The Declaration of Independence contains 1,337 words. Including its 27 amendments, the U.S. Constitution contains 7,591 words. By contrast, today's practitioners may include up to 14,000 words in a principal brief in the federal courts of appeals. That is about to change.

Amendments to the Federal Rules of Appellate Procedure are set to take effect on December 1, 2016. The proposed amendments that have received the most attention reduce the maximum length of various filings. For example, in cases where no cross appeal has been taken, amended Rule 37 will reduce the word limit for principal briefs from 14,000 to 13,000 words. In the case of a cross-appeal, the limit for an appellee's principal and response brief under amended Rule 28.1 will be reduced from 16,500 words to 15,300 words. The new limits can be found in a new appendix to the Rules. Additional word limit changes apply to Rules 5, 21, 27, 28.1, 29, 32, 35, and 40, which govern, among other things, petitions for permission to appeal, appellate motions, amicus briefs, and rehearing petitions. Amended Rule 32(e) will explicitly allow courts to implement local rules that increase these limits. For example, the Ninth Circuit has adopted changes to its local rules that will maintain the pre-amendment word limits for briefs.
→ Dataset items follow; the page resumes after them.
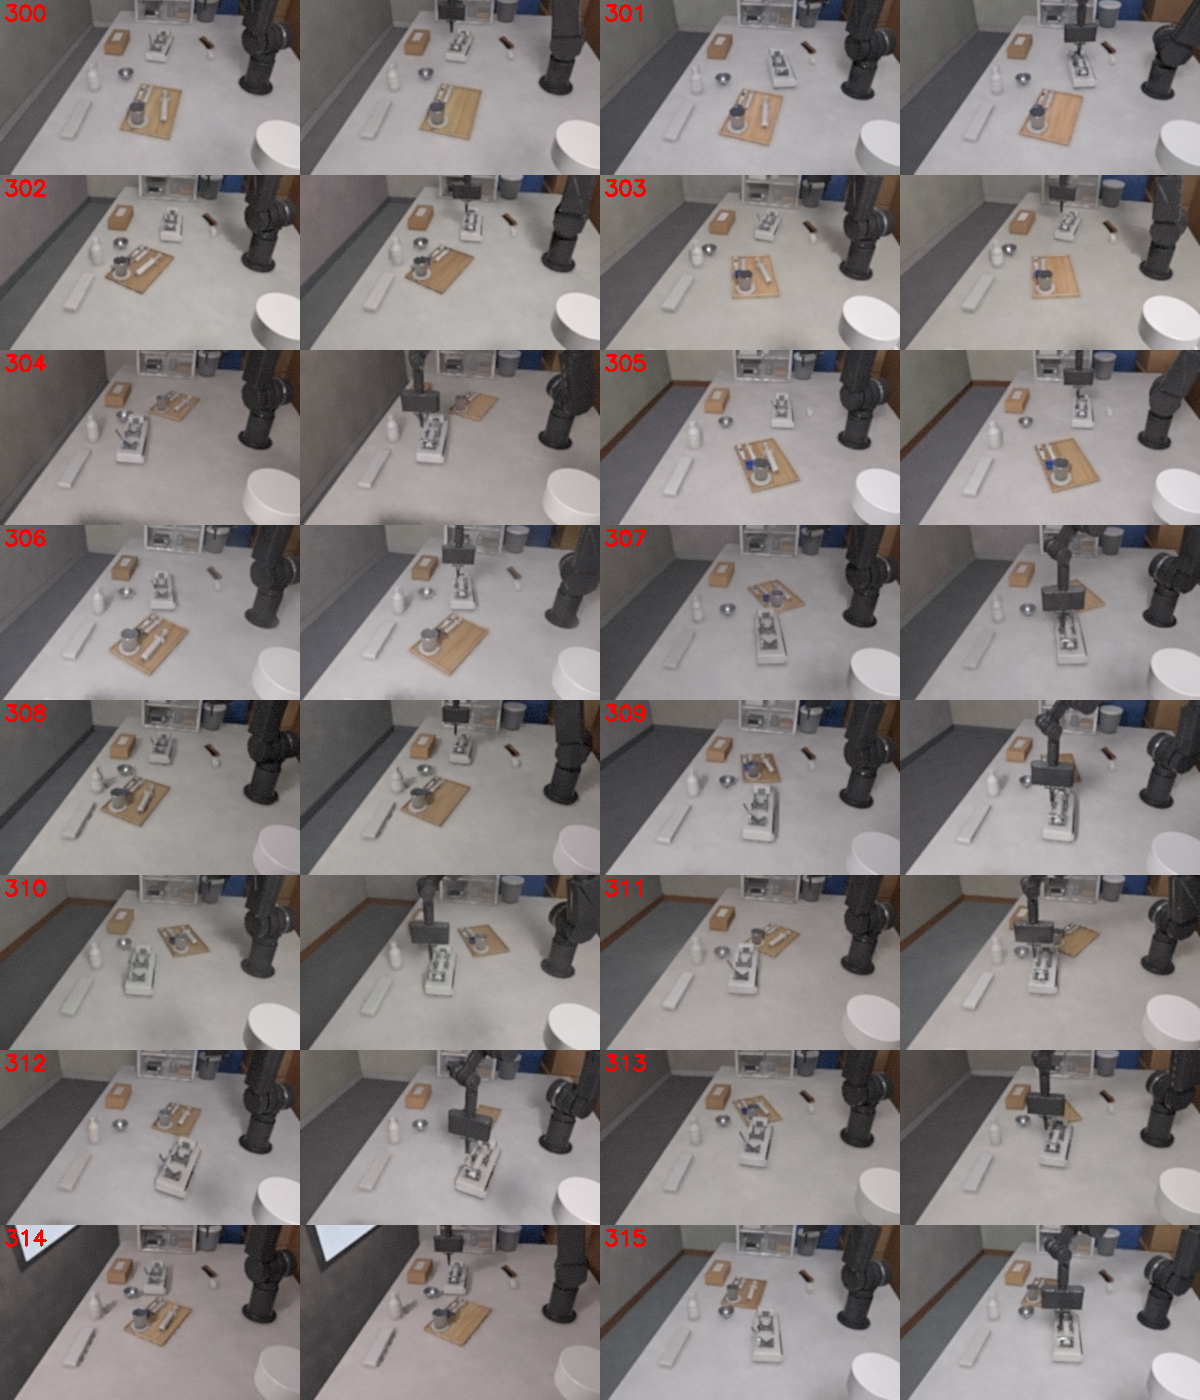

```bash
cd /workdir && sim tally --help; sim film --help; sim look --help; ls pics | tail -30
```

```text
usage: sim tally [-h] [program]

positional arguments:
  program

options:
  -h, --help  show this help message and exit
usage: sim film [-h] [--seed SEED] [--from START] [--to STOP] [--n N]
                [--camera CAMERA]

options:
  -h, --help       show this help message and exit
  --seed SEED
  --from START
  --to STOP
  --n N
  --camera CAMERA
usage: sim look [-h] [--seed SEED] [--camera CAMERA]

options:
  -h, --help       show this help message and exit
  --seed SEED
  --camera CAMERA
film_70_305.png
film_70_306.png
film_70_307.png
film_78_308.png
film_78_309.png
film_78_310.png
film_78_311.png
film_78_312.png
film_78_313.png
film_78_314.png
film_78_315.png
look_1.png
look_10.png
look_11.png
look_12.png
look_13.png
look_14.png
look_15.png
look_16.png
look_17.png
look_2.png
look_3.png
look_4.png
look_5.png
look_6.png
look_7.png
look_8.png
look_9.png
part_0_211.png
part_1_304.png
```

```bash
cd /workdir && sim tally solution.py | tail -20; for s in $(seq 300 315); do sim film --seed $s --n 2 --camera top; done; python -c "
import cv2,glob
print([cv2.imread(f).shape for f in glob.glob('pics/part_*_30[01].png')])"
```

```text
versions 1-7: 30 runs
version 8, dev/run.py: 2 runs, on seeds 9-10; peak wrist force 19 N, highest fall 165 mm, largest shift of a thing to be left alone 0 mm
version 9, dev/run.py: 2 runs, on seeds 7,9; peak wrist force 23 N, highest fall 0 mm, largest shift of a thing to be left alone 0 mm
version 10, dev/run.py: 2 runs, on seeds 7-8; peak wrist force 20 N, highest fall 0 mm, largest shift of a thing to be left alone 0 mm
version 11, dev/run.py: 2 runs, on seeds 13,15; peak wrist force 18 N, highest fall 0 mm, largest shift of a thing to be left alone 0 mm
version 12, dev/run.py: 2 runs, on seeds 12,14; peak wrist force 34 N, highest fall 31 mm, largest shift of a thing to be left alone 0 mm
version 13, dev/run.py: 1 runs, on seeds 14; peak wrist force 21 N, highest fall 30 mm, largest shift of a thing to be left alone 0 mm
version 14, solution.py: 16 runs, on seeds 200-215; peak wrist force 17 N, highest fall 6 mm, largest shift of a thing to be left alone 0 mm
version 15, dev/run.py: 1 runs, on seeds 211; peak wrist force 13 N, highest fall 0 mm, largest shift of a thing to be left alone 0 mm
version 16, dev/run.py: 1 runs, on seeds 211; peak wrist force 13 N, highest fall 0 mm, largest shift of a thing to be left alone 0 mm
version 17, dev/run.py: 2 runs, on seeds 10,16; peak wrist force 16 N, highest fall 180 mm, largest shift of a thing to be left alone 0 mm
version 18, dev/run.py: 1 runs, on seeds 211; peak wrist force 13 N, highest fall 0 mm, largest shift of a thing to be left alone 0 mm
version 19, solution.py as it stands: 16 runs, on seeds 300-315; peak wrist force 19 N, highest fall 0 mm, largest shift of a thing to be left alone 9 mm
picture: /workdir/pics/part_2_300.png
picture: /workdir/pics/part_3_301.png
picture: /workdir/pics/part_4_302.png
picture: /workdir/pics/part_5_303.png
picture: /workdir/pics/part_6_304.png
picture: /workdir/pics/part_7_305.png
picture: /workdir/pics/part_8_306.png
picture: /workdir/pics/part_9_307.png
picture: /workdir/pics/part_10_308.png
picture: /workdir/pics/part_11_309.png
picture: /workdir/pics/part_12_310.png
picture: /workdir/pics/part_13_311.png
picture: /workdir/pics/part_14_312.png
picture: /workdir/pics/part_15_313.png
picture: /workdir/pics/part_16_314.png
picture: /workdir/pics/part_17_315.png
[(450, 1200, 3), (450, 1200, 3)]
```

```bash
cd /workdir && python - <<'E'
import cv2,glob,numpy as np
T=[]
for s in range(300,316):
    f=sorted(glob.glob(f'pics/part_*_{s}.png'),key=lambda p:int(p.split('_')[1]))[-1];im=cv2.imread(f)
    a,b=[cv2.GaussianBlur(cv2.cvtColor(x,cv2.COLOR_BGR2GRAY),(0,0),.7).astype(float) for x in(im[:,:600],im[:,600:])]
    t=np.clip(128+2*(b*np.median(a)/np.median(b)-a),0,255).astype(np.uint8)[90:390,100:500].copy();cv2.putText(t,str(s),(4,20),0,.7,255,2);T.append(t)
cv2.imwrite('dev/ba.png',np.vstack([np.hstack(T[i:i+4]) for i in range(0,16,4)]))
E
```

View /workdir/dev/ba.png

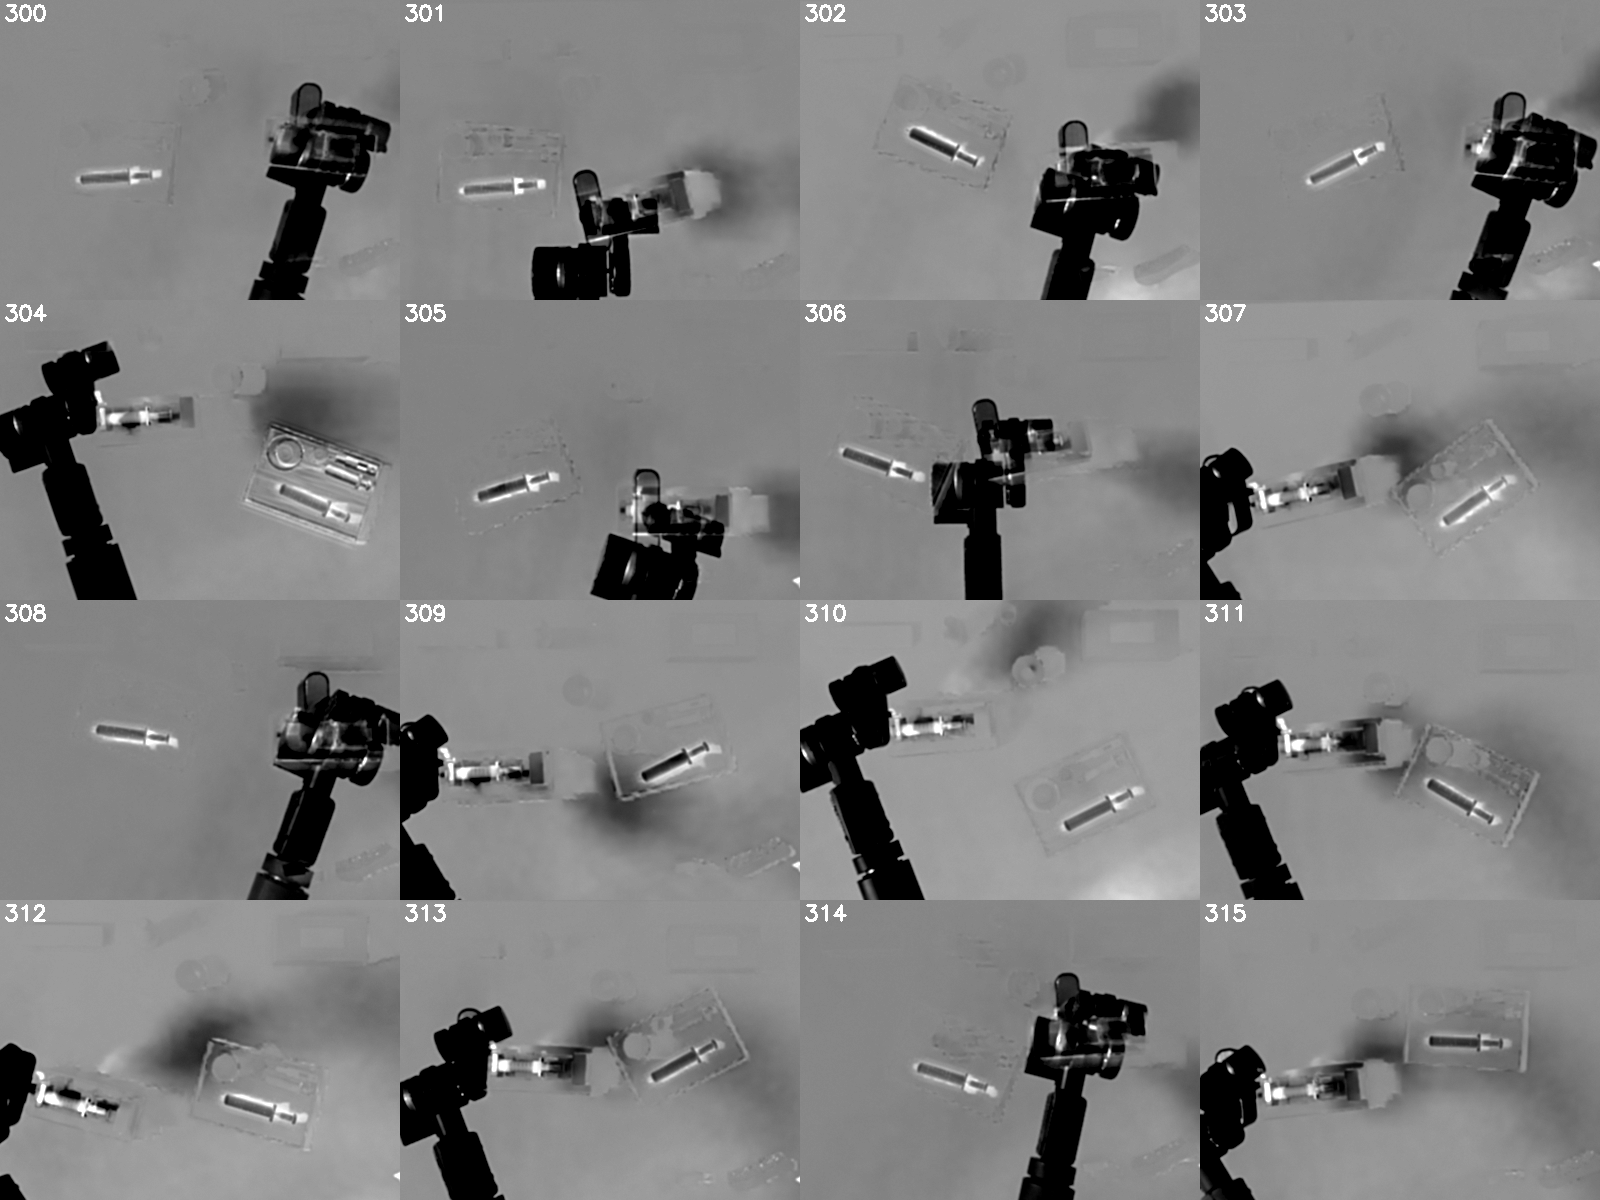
Besides decreasing word limitations, the amended rules also contain one significant decrease in time: the three-day grace period for responding to papers that were filed by electronic means will be removed. This amendment to Rule 26(c) treats electronically filed papers "as delivered on the date of service stated in the proof of service." In other words, documents served and received through a court's electronic case filing system, the most common way that documents are served today, will be treated the same as documents served by personal delivery. A similar change is being made to Rule 6 of the Federal Rules of Civil Procedure, which governs filings in federal trial courts.

Additionally, the proposed amendment to Rule 4(a)(4)(A) resolves a circuit split over the time for filing a notice of appeal when a motion that is untimely under the Federal Rules of Civil Procedure has been filed with the district court. The new version of Rule 4 rejects the Sixth Circuit's rule that the clock for filing a notice of appeal may be reset by filing a late motion that the district court addresses on the merits. The Committee Note explains that such motions—and the notice of appeal that follows—are late regardless of a district court's order that permits an untimely motion, the district court's disposition of the motion on the merits, or opposing counsel's consent or failure to object on timeliness grounds. One other noteworthy amendment concerns Rule 29, which governs filings by amici. The amended rule will add a new subsection that specifies the rules for "amicus filings during a court's consideration of whether to grant panel rehearing or rehearing en banc, unless a local rule or order in a case provides otherwise." The new provisions include word limits for such briefs (2,600), as well as deadlines (which depend on whether the brief supports or opposes the petition for panel or en banc rehearing).

In sum, it is time to dust off the blue pencils and reset the filing clocks. Appellate practitioners must prepare to do more with less.